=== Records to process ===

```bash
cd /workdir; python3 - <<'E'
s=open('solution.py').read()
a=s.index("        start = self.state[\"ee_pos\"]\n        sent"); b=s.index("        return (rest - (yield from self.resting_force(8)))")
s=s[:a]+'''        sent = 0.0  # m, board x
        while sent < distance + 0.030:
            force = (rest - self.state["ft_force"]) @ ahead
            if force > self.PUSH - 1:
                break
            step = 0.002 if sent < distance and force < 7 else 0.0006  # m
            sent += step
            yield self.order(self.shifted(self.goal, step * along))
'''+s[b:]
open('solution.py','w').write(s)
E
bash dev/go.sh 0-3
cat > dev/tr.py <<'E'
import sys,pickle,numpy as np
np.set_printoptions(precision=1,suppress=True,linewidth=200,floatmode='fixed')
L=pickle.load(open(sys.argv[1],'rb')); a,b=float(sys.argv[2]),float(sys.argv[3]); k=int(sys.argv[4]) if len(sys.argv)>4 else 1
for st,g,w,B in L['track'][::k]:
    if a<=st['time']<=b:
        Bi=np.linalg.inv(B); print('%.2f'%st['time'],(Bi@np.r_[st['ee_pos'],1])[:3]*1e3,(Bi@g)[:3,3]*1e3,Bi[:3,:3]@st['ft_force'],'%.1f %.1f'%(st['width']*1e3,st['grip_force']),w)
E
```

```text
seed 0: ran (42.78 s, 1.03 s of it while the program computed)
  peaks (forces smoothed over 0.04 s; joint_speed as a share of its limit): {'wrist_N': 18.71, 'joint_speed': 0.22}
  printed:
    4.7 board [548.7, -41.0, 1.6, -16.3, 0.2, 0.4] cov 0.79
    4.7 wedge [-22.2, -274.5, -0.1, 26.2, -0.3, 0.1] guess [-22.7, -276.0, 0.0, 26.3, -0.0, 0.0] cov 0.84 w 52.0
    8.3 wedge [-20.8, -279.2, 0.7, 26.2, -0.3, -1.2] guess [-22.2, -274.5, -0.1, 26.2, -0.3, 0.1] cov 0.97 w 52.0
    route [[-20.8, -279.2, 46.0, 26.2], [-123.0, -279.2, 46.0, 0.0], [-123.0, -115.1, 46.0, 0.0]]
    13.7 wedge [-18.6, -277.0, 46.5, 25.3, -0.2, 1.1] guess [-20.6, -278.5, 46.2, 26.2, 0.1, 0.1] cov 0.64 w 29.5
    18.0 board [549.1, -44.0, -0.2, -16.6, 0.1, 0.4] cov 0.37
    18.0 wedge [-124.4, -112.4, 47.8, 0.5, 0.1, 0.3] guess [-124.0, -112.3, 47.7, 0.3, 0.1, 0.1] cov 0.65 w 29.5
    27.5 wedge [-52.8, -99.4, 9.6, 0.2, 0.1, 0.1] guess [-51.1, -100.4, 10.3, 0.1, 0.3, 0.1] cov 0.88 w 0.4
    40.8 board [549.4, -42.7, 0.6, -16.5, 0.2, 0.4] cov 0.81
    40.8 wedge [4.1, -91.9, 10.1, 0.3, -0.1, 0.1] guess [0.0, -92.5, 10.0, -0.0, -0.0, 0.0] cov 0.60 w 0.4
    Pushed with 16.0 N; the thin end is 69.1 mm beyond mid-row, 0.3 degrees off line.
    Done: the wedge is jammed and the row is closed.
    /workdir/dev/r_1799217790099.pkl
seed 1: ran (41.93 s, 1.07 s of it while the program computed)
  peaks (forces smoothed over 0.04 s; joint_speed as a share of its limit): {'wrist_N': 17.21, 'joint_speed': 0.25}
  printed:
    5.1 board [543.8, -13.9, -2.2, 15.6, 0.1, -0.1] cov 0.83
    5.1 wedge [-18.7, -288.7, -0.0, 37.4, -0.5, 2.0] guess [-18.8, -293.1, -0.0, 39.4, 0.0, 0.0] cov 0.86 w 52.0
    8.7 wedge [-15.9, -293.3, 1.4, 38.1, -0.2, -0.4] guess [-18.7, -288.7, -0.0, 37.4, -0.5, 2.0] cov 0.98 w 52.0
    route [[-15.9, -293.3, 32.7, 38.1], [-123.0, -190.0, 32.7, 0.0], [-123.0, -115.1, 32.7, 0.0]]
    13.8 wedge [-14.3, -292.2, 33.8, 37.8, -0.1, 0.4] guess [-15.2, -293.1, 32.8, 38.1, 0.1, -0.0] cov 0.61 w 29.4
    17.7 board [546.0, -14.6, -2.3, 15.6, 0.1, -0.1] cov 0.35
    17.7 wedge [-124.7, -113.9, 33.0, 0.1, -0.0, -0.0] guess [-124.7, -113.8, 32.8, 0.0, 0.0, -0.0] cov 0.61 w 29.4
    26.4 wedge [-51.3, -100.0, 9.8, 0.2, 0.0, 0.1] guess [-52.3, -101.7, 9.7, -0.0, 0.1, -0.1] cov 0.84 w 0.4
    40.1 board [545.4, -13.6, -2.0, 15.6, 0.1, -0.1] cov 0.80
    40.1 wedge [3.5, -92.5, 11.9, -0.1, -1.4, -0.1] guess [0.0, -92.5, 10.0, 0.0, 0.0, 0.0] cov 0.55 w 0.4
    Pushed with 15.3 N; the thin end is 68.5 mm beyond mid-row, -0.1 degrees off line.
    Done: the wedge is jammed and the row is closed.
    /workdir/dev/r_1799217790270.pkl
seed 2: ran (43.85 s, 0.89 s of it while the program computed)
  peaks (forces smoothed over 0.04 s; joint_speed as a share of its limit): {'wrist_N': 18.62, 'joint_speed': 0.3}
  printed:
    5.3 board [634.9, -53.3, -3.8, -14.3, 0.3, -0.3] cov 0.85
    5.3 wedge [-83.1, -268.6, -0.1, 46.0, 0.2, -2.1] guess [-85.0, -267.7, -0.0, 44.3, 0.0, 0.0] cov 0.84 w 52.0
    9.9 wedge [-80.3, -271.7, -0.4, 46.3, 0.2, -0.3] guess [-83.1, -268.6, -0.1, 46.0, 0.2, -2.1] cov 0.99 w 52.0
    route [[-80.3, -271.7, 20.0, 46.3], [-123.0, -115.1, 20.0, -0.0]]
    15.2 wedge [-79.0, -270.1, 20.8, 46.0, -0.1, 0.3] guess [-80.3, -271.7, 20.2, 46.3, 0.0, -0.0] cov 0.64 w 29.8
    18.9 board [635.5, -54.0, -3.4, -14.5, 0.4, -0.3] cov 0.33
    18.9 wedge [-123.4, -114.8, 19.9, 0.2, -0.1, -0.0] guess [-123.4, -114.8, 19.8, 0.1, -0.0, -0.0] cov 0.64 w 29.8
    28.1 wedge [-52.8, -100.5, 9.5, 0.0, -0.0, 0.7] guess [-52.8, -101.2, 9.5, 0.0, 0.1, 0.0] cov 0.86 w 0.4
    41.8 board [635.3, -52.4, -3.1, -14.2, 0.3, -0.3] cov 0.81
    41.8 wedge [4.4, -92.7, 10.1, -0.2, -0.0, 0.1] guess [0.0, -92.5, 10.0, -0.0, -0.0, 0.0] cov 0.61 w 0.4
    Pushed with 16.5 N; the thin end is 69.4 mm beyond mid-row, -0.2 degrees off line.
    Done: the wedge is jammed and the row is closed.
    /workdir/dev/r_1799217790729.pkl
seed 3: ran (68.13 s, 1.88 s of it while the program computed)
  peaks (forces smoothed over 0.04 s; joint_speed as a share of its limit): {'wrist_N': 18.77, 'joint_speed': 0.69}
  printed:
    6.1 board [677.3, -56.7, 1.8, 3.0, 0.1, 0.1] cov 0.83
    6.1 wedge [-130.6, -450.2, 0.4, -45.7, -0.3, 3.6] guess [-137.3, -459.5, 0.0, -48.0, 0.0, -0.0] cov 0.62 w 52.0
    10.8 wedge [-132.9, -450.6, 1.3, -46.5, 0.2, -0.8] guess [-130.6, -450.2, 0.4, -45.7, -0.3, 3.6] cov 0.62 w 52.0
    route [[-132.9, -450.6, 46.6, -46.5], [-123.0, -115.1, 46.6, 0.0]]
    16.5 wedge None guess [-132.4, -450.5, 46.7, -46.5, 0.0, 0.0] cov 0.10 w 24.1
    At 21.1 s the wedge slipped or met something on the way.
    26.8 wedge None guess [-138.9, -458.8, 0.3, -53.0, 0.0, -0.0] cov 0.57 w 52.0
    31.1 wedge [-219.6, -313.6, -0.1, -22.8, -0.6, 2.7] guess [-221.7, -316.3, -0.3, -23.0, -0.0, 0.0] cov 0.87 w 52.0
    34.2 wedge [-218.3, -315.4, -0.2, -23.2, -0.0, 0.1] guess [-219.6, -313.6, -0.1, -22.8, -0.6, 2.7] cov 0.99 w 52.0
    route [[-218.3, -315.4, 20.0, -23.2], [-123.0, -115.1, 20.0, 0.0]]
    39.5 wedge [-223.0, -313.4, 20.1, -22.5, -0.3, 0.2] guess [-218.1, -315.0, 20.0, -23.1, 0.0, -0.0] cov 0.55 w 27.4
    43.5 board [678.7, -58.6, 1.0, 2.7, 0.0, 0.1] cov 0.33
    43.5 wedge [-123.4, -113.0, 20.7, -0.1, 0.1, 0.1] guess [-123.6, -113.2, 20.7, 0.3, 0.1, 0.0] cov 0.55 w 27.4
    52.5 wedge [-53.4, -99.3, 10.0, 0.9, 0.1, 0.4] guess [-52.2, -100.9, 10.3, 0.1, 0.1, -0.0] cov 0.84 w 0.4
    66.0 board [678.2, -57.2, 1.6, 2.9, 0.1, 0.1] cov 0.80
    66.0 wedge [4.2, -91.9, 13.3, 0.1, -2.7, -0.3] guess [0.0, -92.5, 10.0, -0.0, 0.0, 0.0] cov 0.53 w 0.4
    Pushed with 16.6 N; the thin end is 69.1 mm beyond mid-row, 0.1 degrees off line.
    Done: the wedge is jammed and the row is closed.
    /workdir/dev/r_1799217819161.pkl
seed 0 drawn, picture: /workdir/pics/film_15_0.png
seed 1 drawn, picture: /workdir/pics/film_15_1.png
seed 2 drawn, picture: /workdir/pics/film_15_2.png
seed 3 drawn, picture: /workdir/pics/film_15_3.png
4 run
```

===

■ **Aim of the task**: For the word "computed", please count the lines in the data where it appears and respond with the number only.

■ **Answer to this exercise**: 4